An “improvement lead”, or manager, in each hospital group will be given responsibility for ensuring that the maximum number of procedures possible are carried out at each centre.

The Minister said a clinical validation of all in-patient waiting lists would also be carried out at the end of this month.

"For the first time in recent years, the HSE director-general [Tony O'Brien] has been able to say publicly and privately that the HSE is now adequately funded to deliver its service plan, which is very specific in relation to waiting lists," Mr Harris said on RTÉ's Morning Ireland programme.

Frontline staff

However, general secretary of the Irish Nurses and Midwives Organisation (INMO) Liam Doran said the plan to cut waiting lists would not work because there was not enough frontline staff in the health service.

There are 3,300 fewer nurses in the public system than there was in 2008, he said.

“That’s the core issue, not more layers of management overseeing what other layers of management should be doing.

“New people being employed to see if existing people are managing the system is the last thing we need ,” he said.

The president of the Irish Hospital Consultants Association, Dr Tom Ryan, said that while increased funding to address the growing waiting lists was welcome, it was a "stop-gap measure and does not provide a sustainable solution".

“Since 2008, the State has failed to invest in adequate public hospital capacity to provide care to an increasing number of patients,” he said.

Dr Ryan said the 2017 health budget needed to tackle the root causes of the growing waiting lists.

“Significantly increased capital investment is required in acute hospital and ICU beds, operating theatres and other essential facilities, together with an increase in frontline staffing, including consultants.”

Stephen McMahon of the Irish Patients’ Association said he was “very concerned” that the numbers on waiting lists had risen to 523,000, which was almost one-quarter of the number of patients who hold a medical card.

“It clearly shows the inequity of access to Irish healthcare,” he said.
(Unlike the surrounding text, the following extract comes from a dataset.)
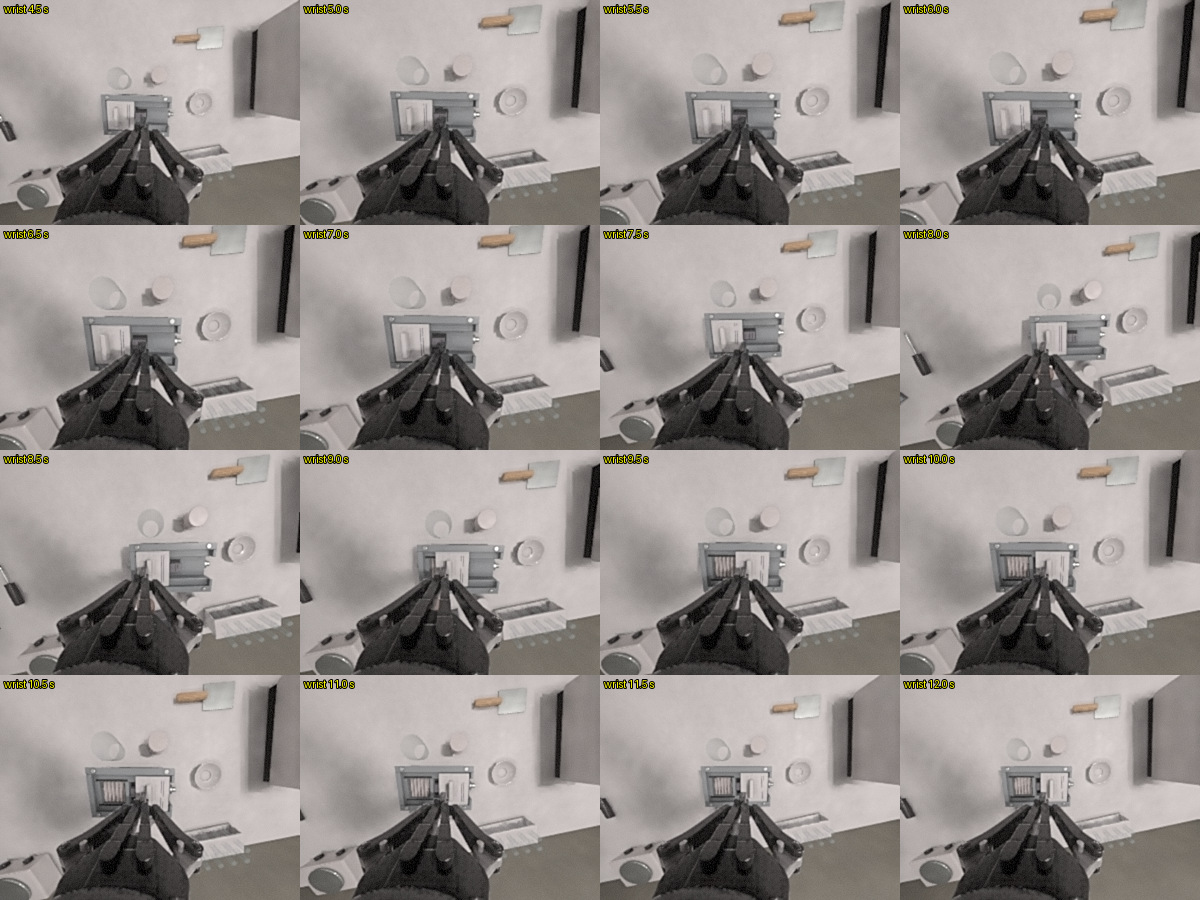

Tuesday’s announcement came as the INMO said its records showed the number of admitted patients waiting on trolleys in emergency departments hit record levels in July.

Minister for Health’s five-point plan to cut waiting lists

1. Allocate €50 million in Budget 2017 to tackle waiting lists, including €15 million for the National Treatment Purchase Fund. €1 million ringfenced for endoscopy procedures.

2. Clinical validation of all in-patient waiting lists at the end of August to ensure accuracy. Doctors to ensure lists are chronologically accurate.

3. Special Delivery Unit (SDU) to oversee implementation of waiting list improvement plan.

4. SDU to appoint an “improvement lead” for each hospital group to ensure hospitals are carrying out the maximum number of procedures possible.

5. HSE to produce specific waiting list proposals for this year and to tell the Minister if any money should be ringfenced for specific procedures.